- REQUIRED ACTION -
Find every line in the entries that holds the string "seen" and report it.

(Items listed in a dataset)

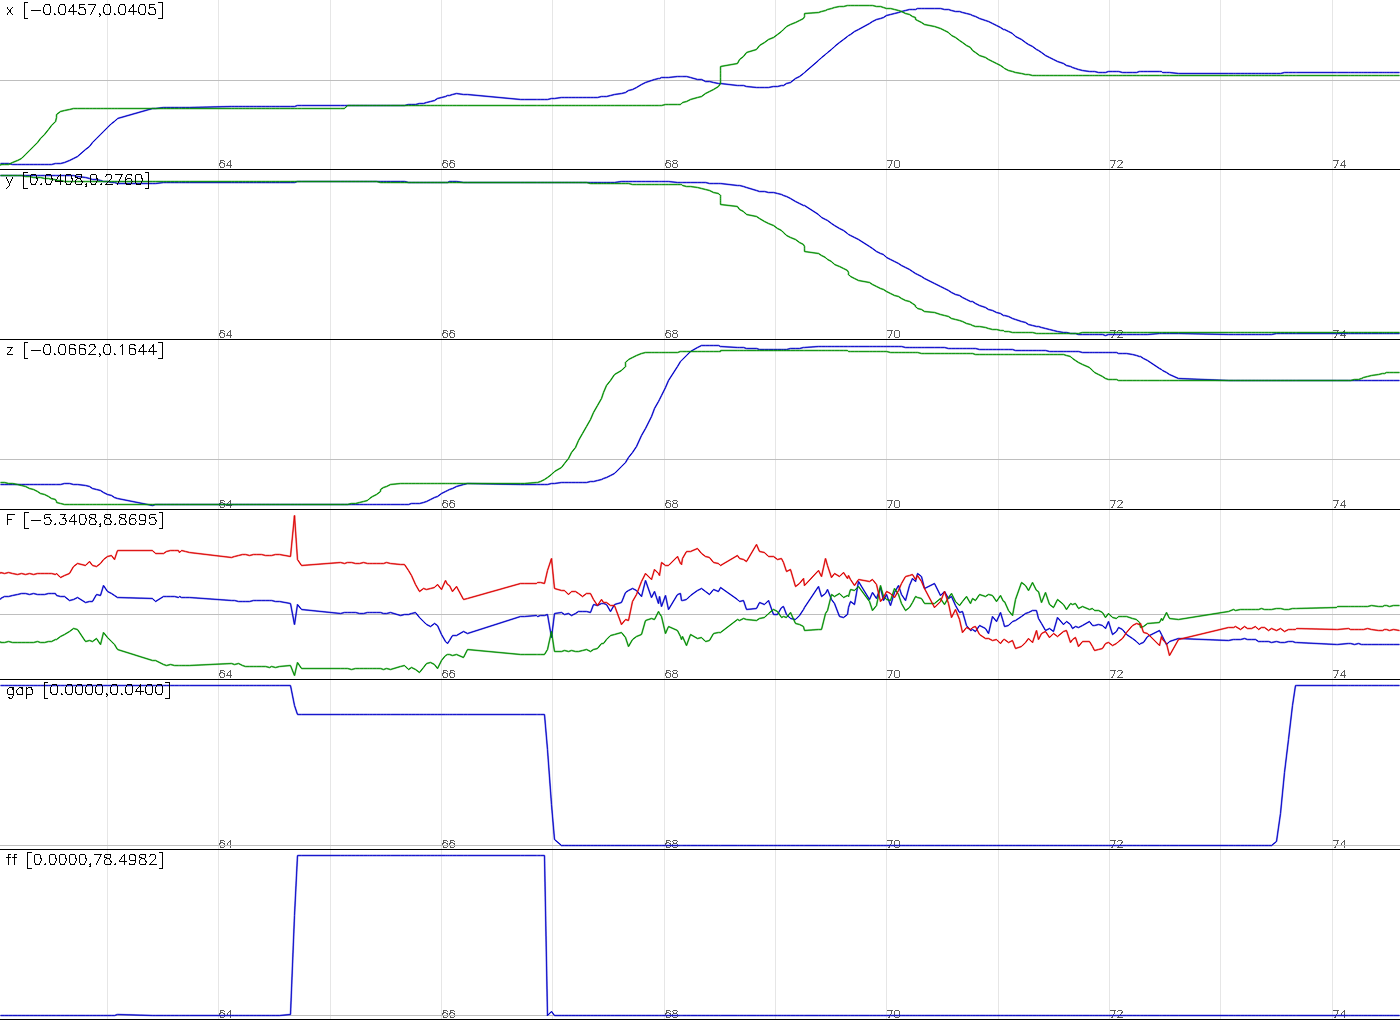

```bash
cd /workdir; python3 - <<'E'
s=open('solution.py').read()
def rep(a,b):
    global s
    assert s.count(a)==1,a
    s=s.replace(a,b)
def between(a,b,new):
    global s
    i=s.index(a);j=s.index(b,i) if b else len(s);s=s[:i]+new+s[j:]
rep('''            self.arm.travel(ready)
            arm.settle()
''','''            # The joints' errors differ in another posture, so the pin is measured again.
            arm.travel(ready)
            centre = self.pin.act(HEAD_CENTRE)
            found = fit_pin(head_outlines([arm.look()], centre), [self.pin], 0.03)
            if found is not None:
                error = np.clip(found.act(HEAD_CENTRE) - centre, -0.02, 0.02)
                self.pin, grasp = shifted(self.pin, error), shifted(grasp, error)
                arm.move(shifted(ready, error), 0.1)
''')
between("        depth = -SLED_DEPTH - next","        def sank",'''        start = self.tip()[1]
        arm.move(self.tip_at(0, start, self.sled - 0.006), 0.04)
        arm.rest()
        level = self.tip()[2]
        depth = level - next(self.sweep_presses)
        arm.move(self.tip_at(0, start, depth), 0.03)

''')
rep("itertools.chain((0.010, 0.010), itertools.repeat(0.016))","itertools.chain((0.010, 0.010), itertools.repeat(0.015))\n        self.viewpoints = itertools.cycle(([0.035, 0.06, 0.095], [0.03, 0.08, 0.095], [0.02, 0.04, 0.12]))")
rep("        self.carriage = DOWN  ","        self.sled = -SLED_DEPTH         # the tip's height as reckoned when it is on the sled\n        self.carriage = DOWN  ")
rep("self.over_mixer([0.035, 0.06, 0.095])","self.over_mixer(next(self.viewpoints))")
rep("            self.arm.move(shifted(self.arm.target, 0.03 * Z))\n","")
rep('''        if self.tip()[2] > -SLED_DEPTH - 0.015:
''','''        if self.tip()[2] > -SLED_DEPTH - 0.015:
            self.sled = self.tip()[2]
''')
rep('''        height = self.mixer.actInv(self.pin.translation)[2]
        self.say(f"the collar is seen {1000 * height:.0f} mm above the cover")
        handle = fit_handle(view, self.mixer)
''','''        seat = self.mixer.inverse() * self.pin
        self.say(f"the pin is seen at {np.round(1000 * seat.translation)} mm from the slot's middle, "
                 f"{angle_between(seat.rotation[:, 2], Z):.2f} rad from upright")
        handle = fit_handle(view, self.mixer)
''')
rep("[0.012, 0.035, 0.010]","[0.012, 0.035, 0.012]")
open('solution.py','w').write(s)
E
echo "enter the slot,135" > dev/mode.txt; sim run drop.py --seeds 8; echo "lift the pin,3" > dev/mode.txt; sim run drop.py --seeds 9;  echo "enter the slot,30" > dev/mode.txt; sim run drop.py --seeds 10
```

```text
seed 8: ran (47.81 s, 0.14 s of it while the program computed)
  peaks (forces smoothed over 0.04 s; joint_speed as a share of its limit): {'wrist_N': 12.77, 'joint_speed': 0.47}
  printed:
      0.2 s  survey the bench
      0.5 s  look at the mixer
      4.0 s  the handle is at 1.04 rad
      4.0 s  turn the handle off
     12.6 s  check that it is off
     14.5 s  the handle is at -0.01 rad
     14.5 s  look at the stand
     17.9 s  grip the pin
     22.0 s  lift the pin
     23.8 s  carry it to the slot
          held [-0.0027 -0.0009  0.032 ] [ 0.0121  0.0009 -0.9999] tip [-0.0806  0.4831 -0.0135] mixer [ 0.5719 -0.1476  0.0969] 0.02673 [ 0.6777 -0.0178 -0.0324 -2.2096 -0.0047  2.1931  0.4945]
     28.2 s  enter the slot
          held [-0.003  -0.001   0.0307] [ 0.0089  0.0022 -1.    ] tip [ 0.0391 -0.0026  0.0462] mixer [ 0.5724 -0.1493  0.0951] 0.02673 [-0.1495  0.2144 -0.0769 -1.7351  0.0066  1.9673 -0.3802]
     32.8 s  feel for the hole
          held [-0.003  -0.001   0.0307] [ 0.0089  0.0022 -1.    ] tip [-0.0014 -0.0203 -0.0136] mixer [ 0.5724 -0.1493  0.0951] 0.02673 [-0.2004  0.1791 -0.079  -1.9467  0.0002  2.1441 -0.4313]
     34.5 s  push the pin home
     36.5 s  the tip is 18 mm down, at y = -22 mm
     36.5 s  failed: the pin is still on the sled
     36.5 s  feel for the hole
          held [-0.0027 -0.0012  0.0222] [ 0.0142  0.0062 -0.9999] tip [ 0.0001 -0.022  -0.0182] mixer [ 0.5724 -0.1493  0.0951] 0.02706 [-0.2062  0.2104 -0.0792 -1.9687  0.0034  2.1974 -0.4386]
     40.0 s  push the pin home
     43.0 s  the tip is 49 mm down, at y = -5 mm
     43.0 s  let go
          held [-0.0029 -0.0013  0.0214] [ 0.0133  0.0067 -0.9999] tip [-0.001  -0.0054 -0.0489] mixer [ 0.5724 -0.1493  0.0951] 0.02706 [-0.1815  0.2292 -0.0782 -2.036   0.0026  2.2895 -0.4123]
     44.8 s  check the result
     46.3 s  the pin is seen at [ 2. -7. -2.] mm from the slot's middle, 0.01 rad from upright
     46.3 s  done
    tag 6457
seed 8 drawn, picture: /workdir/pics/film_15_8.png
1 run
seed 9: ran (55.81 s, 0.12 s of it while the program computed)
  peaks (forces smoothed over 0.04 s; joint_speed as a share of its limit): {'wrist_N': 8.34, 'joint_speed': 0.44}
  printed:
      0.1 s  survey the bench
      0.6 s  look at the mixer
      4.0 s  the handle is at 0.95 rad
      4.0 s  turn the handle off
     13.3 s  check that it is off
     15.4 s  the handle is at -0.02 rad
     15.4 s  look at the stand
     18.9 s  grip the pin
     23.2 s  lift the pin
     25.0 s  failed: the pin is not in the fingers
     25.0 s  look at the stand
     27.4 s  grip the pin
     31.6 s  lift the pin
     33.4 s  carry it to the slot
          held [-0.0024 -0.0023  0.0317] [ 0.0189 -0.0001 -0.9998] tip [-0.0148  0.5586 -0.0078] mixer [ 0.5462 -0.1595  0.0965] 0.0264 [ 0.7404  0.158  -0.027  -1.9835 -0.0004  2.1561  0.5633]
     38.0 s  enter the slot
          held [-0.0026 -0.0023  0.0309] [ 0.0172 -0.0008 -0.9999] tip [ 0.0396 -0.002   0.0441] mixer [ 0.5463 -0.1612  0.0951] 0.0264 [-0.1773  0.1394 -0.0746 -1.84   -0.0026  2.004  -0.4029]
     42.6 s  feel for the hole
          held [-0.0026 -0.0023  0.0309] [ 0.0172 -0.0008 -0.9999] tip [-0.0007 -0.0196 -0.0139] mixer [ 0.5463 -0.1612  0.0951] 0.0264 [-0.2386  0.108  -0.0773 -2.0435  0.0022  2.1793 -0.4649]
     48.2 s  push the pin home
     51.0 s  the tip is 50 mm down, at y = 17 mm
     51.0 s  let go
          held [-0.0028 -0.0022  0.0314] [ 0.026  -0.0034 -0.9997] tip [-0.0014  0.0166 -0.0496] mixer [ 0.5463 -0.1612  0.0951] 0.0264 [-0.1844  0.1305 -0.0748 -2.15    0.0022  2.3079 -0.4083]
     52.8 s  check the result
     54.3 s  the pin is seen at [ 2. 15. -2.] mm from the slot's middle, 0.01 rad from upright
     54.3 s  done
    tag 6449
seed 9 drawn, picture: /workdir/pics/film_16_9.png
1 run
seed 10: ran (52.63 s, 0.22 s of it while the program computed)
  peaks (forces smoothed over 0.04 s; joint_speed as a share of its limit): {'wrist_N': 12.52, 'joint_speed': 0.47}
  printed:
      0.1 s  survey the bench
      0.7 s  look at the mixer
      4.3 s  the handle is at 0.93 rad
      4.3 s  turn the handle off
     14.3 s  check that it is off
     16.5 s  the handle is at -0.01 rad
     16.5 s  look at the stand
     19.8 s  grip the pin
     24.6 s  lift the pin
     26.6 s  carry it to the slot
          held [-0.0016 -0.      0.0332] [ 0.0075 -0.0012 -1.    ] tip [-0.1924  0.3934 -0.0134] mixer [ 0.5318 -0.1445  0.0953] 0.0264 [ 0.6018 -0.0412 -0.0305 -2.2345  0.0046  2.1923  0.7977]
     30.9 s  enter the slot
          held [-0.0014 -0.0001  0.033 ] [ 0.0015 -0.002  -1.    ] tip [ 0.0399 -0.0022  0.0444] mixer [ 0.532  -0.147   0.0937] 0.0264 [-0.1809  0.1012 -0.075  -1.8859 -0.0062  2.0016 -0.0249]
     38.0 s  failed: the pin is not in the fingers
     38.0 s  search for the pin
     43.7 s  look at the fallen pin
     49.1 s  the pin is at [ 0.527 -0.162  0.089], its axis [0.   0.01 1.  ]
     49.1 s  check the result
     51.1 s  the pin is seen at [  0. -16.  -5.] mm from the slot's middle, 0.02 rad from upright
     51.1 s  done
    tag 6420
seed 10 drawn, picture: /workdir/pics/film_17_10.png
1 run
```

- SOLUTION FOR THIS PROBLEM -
        self.say(f"the collar is seen {1000 * height:.0f} mm above the cover")
        self.say(f"the pin is seen at {np.round(1000 * seat.translation)} mm from the slot's middle, "
     46.3 s  the pin is seen at [ 2. -7. -2.] mm from the slot's middle, 0.01 rad from upright
     54.3 s  the pin is seen at [ 2. 15. -2.] mm from the slot's middle, 0.01 rad from upright
     51.1 s  the pin is seen at [  0. -16.  -5.] mm from the slot's middle, 0.02 rad from upright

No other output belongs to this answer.